A fatwa on Rupert Murdoch?

Will we all be marching arm in arm in London chanting Je suis Rupert? Unlikely as it seems a Murdoch publication The Times Literary Supplement has recently published two articles about the re-discovered Birmingham Qur’an text which do have the potential to upset some Muslims even if not quite as much as the Charlie Hebdo cartoons did.

Readers may recall an announcement that a manuscript Qur’an had turned up in the Mingana Collection of Middle Eastern Manuscripts at the University of Birmingham. The initial announcement that the parchment dated from the time of the Prophet Muhammad himself, and was one of the earliest surviving copies of the text, was greeted by much enthusiasm by some scholars and lots of Muslims including claims that the manuscript author may even have heard the Prophet preach.

The TLS cast the first bit of doubt when it reported (31 July 2015) that the collector, an Iraqi Chaldean priest Alphonse Mingana occasionally let his enthusiasm “get the better of him” and was widely suspected of forging at least one manuscript.
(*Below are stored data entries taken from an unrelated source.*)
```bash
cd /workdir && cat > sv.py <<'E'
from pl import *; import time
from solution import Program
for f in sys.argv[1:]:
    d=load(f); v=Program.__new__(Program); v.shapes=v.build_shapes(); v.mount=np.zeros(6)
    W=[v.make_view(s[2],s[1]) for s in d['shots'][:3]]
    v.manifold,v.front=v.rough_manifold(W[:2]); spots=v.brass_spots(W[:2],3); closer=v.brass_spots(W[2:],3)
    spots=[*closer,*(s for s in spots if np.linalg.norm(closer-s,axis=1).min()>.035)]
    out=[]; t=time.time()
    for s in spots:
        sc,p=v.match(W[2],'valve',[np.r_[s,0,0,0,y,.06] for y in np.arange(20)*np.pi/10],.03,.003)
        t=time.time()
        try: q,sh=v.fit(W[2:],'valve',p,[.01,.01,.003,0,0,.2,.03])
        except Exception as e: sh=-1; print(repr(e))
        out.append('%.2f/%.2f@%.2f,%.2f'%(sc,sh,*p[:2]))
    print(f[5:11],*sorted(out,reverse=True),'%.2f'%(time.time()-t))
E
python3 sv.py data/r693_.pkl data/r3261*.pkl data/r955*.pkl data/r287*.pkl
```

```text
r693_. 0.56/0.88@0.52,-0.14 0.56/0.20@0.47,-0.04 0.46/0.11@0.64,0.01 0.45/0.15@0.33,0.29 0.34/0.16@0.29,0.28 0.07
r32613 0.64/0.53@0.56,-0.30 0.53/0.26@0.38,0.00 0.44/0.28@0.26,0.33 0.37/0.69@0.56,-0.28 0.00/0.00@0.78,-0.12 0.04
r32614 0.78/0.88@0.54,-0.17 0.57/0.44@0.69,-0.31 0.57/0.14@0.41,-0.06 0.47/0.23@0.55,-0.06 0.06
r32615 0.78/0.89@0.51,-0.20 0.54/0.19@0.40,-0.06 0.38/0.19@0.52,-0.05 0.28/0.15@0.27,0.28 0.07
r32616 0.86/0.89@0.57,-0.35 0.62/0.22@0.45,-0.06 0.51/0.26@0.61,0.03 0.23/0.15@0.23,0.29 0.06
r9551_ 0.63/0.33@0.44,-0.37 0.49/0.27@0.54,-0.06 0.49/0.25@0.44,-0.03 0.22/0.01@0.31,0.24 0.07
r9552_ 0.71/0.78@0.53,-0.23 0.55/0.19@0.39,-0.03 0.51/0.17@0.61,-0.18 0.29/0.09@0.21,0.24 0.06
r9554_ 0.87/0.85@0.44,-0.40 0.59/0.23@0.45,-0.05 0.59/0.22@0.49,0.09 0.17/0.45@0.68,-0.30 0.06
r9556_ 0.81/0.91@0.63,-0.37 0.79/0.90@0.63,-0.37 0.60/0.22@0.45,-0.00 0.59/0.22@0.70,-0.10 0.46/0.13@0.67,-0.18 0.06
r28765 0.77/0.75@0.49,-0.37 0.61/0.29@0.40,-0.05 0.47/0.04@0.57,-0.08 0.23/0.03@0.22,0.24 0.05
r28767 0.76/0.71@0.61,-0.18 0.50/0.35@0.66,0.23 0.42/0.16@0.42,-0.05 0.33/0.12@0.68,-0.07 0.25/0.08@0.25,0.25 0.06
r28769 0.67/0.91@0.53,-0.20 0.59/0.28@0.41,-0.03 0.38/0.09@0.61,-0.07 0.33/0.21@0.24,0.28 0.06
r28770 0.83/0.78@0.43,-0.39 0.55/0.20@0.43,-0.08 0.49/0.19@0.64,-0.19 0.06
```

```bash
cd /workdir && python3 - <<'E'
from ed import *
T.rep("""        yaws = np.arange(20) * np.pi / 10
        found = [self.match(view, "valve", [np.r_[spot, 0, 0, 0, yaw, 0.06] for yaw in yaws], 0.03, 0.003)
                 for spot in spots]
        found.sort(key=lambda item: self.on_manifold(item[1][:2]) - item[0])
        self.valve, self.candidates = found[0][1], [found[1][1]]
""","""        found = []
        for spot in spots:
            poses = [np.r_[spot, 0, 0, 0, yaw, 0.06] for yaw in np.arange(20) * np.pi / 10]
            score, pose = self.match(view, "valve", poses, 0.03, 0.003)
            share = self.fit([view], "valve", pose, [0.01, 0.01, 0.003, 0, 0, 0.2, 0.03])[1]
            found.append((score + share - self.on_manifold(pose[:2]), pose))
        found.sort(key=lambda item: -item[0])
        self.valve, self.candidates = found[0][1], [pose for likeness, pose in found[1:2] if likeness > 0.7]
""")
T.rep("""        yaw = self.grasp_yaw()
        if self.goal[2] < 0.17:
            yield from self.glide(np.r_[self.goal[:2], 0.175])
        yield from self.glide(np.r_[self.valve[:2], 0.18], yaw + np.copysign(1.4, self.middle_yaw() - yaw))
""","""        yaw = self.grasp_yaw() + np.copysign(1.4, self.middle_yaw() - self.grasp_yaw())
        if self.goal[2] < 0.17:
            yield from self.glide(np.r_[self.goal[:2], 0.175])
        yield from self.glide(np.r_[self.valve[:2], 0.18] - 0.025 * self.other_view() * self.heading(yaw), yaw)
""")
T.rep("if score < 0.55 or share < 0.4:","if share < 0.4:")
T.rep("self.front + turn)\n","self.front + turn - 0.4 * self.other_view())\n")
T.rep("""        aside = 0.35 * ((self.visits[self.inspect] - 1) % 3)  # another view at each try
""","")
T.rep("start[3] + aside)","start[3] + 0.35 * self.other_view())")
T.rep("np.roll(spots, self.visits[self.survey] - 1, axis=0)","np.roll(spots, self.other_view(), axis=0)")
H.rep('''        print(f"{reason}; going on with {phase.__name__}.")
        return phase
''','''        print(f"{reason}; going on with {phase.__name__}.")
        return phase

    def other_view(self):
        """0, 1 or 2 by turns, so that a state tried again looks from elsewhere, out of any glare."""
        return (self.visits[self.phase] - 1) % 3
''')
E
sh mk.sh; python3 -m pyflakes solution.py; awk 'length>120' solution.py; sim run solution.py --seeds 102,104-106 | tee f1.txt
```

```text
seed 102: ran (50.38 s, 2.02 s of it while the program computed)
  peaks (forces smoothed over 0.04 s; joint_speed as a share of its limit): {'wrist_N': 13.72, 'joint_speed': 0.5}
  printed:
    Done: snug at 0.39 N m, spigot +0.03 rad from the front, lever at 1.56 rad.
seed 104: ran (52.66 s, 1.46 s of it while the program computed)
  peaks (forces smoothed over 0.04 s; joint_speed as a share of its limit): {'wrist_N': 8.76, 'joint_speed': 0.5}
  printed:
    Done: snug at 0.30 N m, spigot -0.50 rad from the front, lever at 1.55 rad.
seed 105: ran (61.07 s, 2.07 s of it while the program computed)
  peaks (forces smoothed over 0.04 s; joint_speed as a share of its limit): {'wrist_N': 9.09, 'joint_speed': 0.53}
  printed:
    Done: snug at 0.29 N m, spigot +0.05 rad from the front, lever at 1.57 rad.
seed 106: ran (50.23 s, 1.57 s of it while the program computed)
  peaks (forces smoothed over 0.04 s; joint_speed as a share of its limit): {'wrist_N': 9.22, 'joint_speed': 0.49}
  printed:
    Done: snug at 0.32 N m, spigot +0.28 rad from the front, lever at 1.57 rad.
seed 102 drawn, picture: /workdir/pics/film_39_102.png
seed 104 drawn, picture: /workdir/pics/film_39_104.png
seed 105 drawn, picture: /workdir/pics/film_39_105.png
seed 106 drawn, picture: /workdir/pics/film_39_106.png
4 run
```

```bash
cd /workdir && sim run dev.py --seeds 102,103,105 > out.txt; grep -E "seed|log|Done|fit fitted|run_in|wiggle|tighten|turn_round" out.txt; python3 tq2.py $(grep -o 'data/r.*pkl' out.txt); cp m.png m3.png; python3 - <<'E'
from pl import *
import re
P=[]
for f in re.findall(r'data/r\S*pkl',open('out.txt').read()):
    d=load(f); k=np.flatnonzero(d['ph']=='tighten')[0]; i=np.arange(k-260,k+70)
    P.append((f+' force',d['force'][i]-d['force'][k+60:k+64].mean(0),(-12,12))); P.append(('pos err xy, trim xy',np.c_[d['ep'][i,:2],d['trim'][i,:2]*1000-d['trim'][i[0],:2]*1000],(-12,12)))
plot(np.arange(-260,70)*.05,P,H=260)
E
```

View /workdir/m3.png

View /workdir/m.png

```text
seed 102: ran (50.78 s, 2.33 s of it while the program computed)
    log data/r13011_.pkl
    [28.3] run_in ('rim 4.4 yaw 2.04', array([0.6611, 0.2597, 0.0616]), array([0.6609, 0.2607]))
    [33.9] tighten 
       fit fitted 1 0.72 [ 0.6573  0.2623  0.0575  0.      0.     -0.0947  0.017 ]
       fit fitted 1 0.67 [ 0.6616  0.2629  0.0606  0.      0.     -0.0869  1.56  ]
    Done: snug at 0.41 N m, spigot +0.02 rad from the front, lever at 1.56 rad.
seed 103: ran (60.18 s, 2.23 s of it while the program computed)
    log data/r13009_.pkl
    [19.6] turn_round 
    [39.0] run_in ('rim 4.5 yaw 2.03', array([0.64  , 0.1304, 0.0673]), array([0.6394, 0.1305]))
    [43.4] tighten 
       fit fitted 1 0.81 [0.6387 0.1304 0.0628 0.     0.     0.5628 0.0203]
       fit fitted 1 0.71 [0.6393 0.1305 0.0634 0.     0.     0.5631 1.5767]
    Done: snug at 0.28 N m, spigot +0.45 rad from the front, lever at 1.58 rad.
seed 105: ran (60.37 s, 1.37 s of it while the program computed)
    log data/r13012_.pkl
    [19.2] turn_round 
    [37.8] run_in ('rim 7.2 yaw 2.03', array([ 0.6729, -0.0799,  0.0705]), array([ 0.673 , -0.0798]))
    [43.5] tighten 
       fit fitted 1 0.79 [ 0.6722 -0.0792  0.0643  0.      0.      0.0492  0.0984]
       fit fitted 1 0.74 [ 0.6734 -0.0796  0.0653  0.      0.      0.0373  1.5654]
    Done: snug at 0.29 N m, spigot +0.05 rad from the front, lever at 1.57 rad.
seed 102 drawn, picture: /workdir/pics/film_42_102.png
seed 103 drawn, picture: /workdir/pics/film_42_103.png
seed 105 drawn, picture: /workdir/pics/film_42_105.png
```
But this was a false alarm.

But in the TLS on August 7 Gabriel Said Reynolds, Professor of Islamic Studies and Theology at Notre Dame University, raised some other more substantial doubts. The tradition, Reynolds points out, is that Muhammad received revelations from the angel Gabriel between 610 and 650 and these revelations were recorded on various scraps – “palm leaves, parchment and the shoulder blades of camels”. An official Qur’an text was then prepared by a committee appointed by the third caliph, Uthman, after the Prophet died. He then ordered all variant texts to be seized and burnt. The parallels with the committee writing the King James version of the Bible and the early medieval churches’ destruction of any documentation, other than their condemnations, of texts and groups regarded as heretical is obvious. The parallel is further highlighted by the fact that in the 1920s and 1930s an Egyptian committee set up by King Farouk produced a Qur’an text which is now the standard one.
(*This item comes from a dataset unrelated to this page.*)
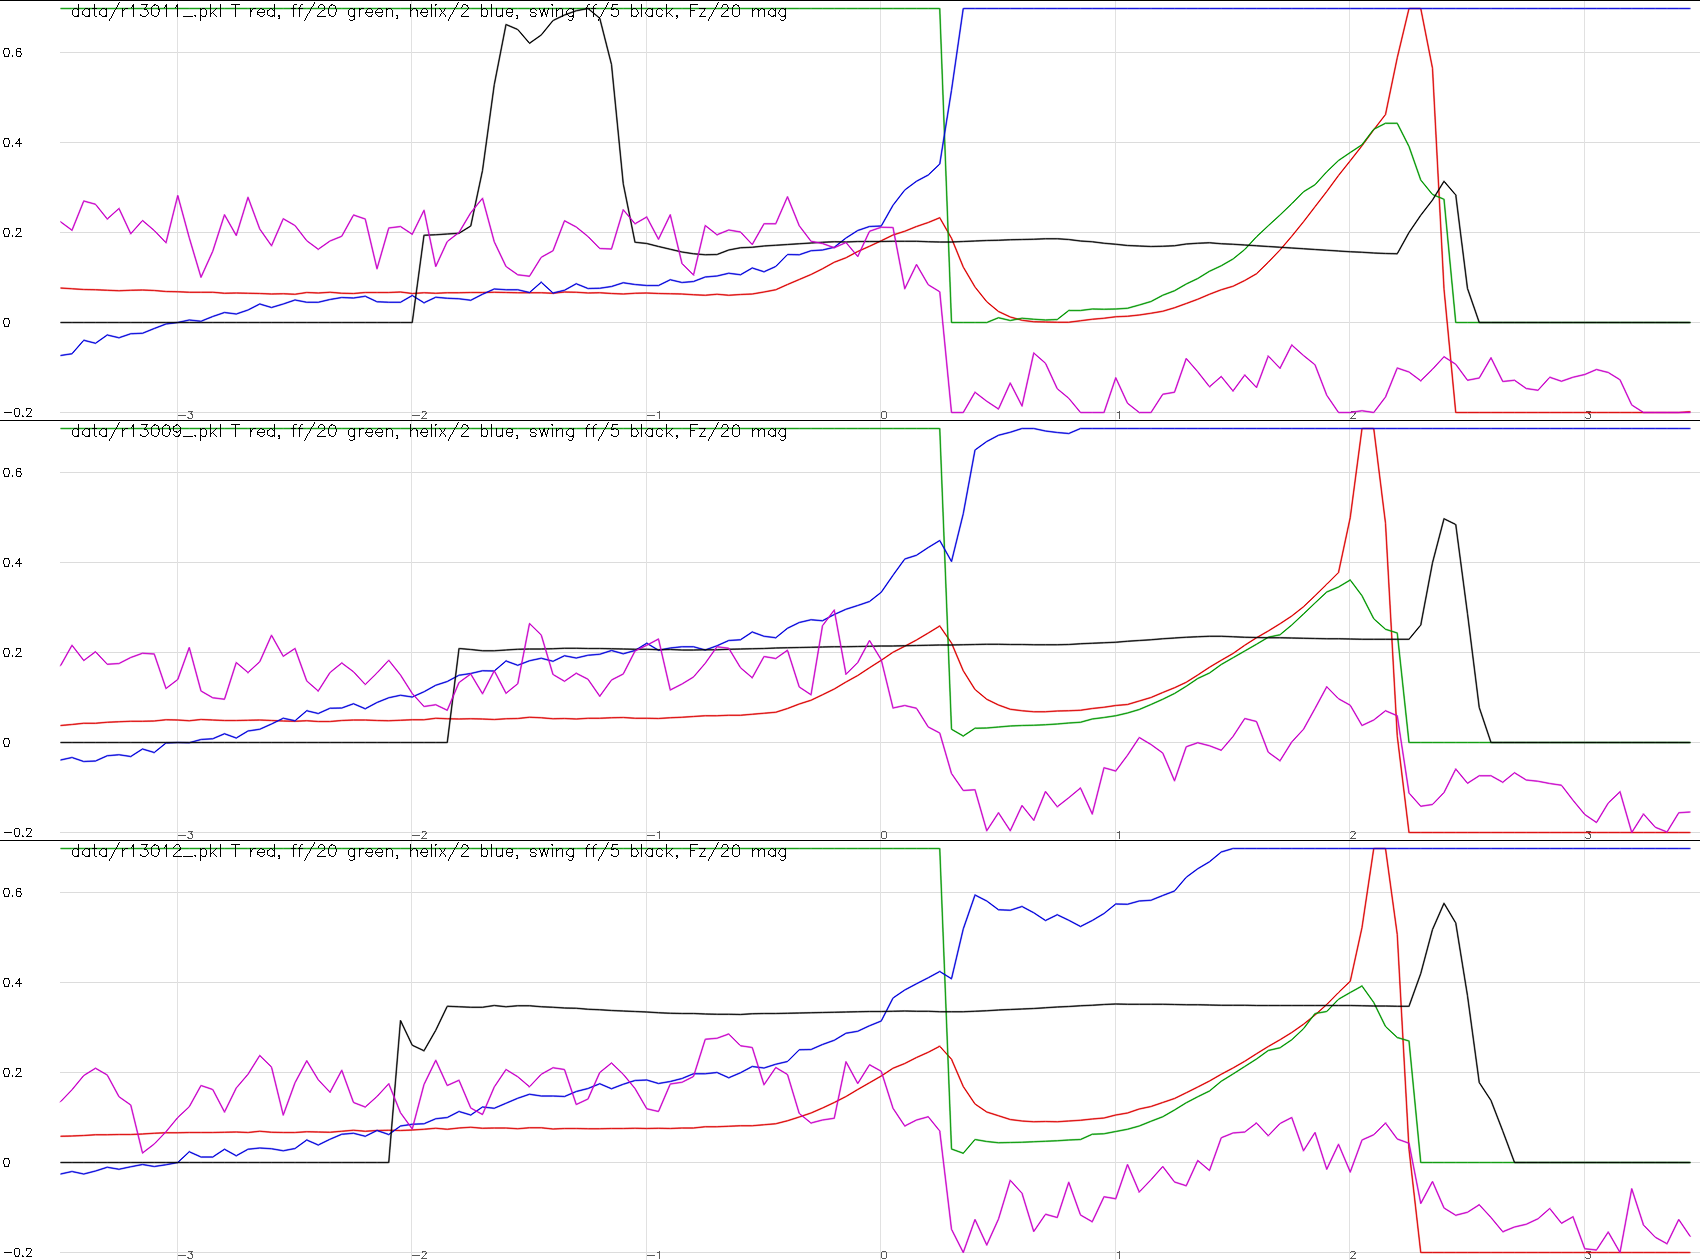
The other problem is that the carbon dating of the manuscript suggests the text dates not only from before Uthman but also before Muhammad starting preaching, gathering young wives and running around converting people with a scimitar. Reynolds also refers to a find in Yemen of a rare Qur’anic palimpsest which carbon testing suggests may have dated from very much earlier too. Carbon dating of such parchments is problematic of course, but what is however conclusive is that the variants in manuscripts “do not match the variants reported in medieval literature for those codices kept by the companions of the Prophet”.

Reynolds says: “It may be time to rethink the story of the Qur’an’s origins, including the dates of Muhammad’s career. In other words, what some observers have celebrated as something like the evidence of the traditional story of Islam’s origins….may actually be, when considered carefully, evidence that the story of Islam’s origins is quite unlike what we have imagined.”
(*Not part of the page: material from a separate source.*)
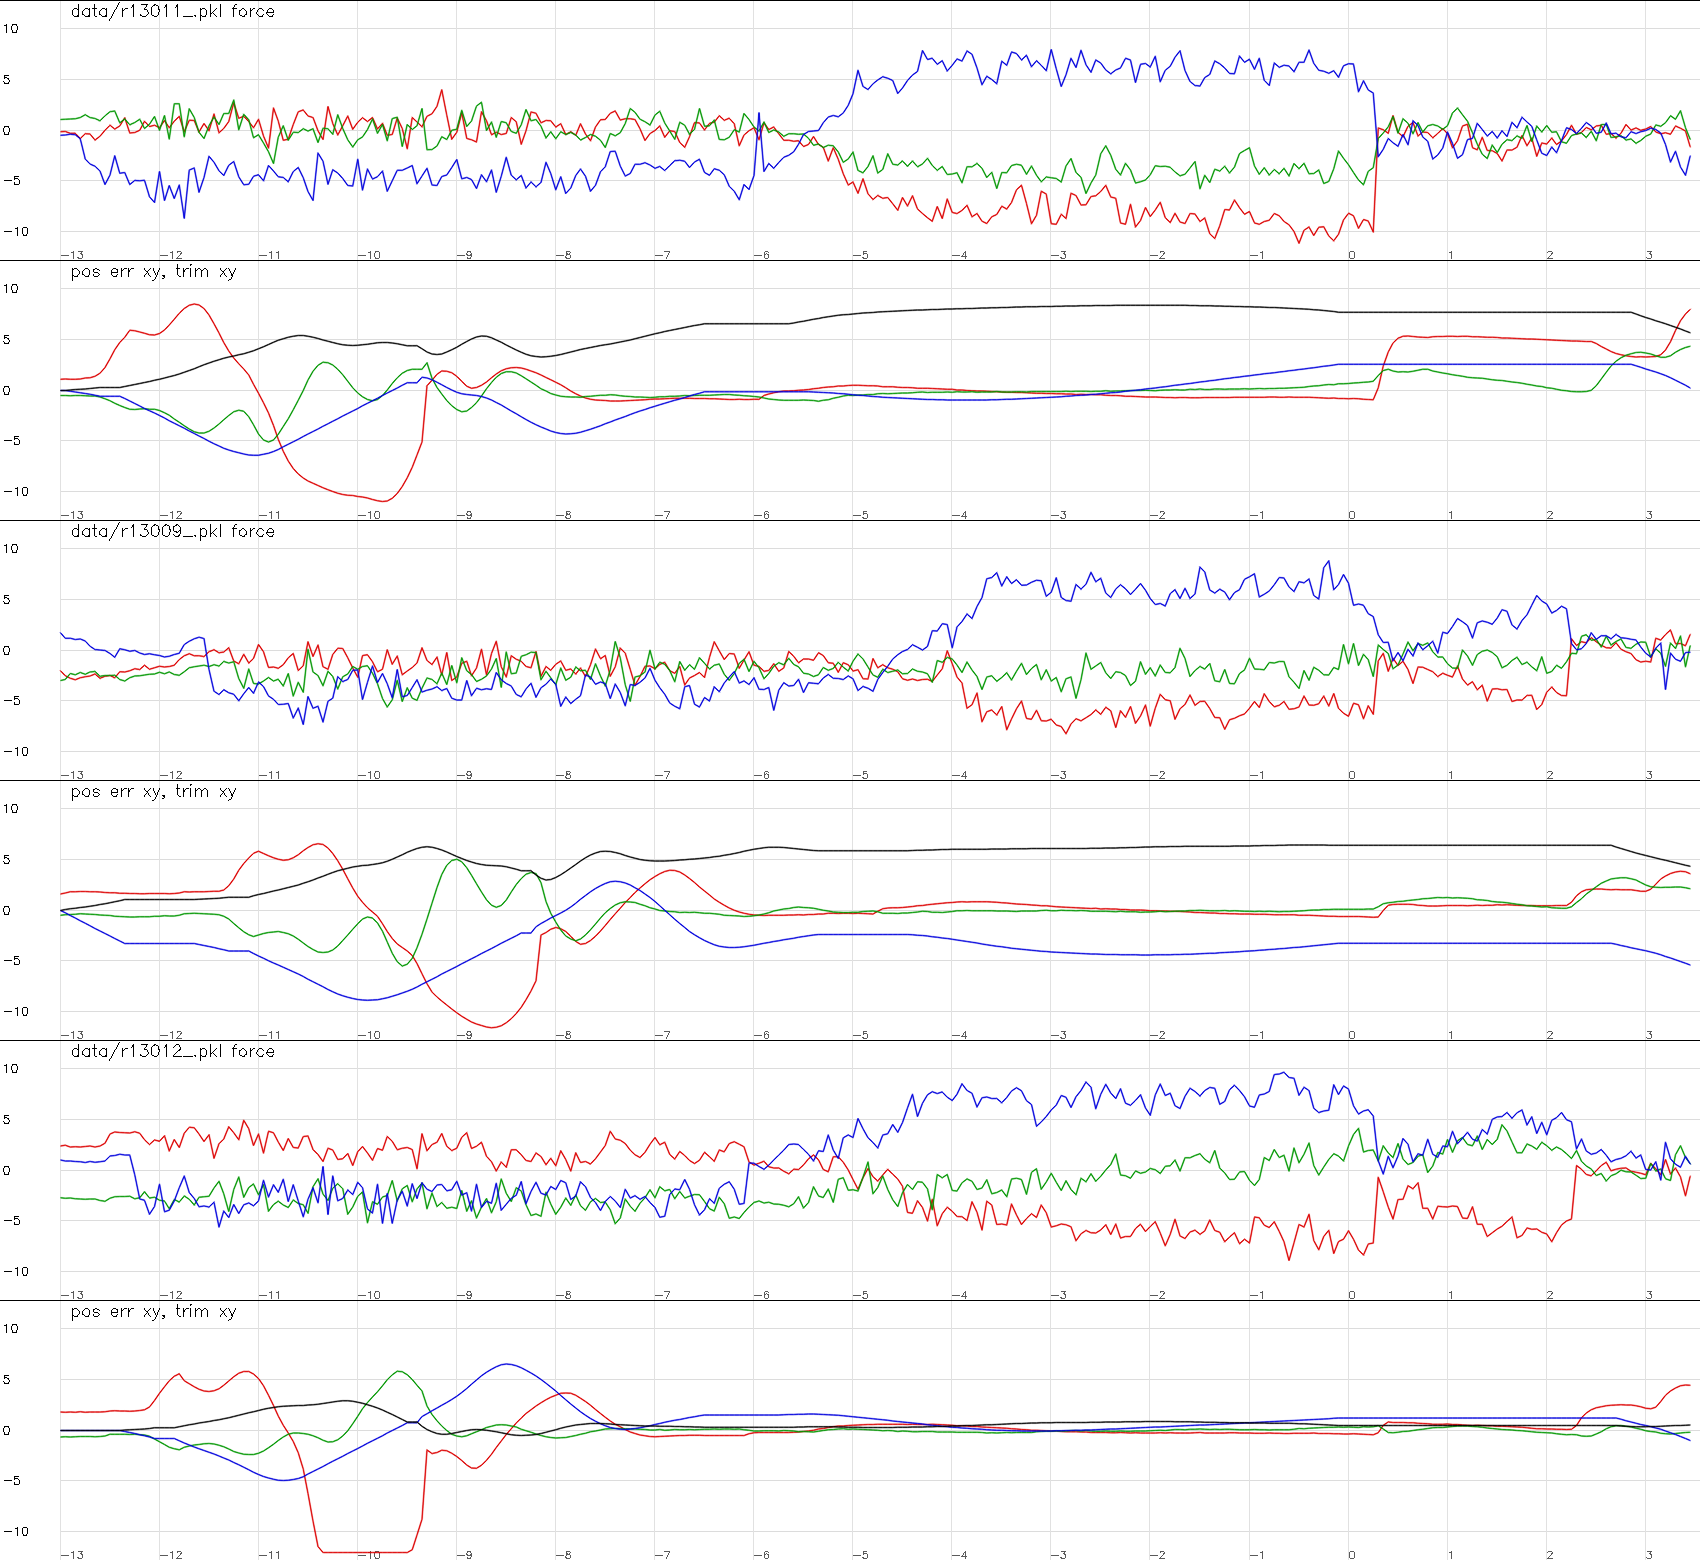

Well yes good atheists might say. And they might well also say that the need for re-imagination would, of course, not have been news to David Hume. In his famous work On Miracles Hume takes the obvious (but then revolutionary) view that you should evaluate miraculous claims on the basis of evidence. Now this is as unlikely amongst religious devotees as it is among much of the Australian business community when extolling the miraculous benefit of de-regulating the labour market. Thus the balance of evidence and probabilities – were the various scraps of parchment and palm leaves (let alone the camels’ shoulder blades) disparate texts created from disparate sources over many years or were they a divine revelation to an illiterate chap who liked waging war? – suggests the former. Similarly, the relatively good Australian unemployment figures, the findings of the Productivity Commission and the decline in real terms of wages are on the evidence, and the balance of probabilities, suggestive that the miracles the business body fundamentalists’ PR say they believe in are also wrong.

None of the Islamic origins stuff will be news to most scholars although it will be anathema to fundamentalists just as questioning Christian origins is to their fundamentalists. And, after all, they are the dangerous ones who decide that the best way to deal with dissent is murder. The blog doubts Rupert Murdoch or the TLS editor, Peter Stothard, need to lay awake at nights thinking about a crazed Muslim wielding a gun or a machete. But if the worst came to the worst would you march side by side with Andrew Bolt chanting je suis Rupert/Peter?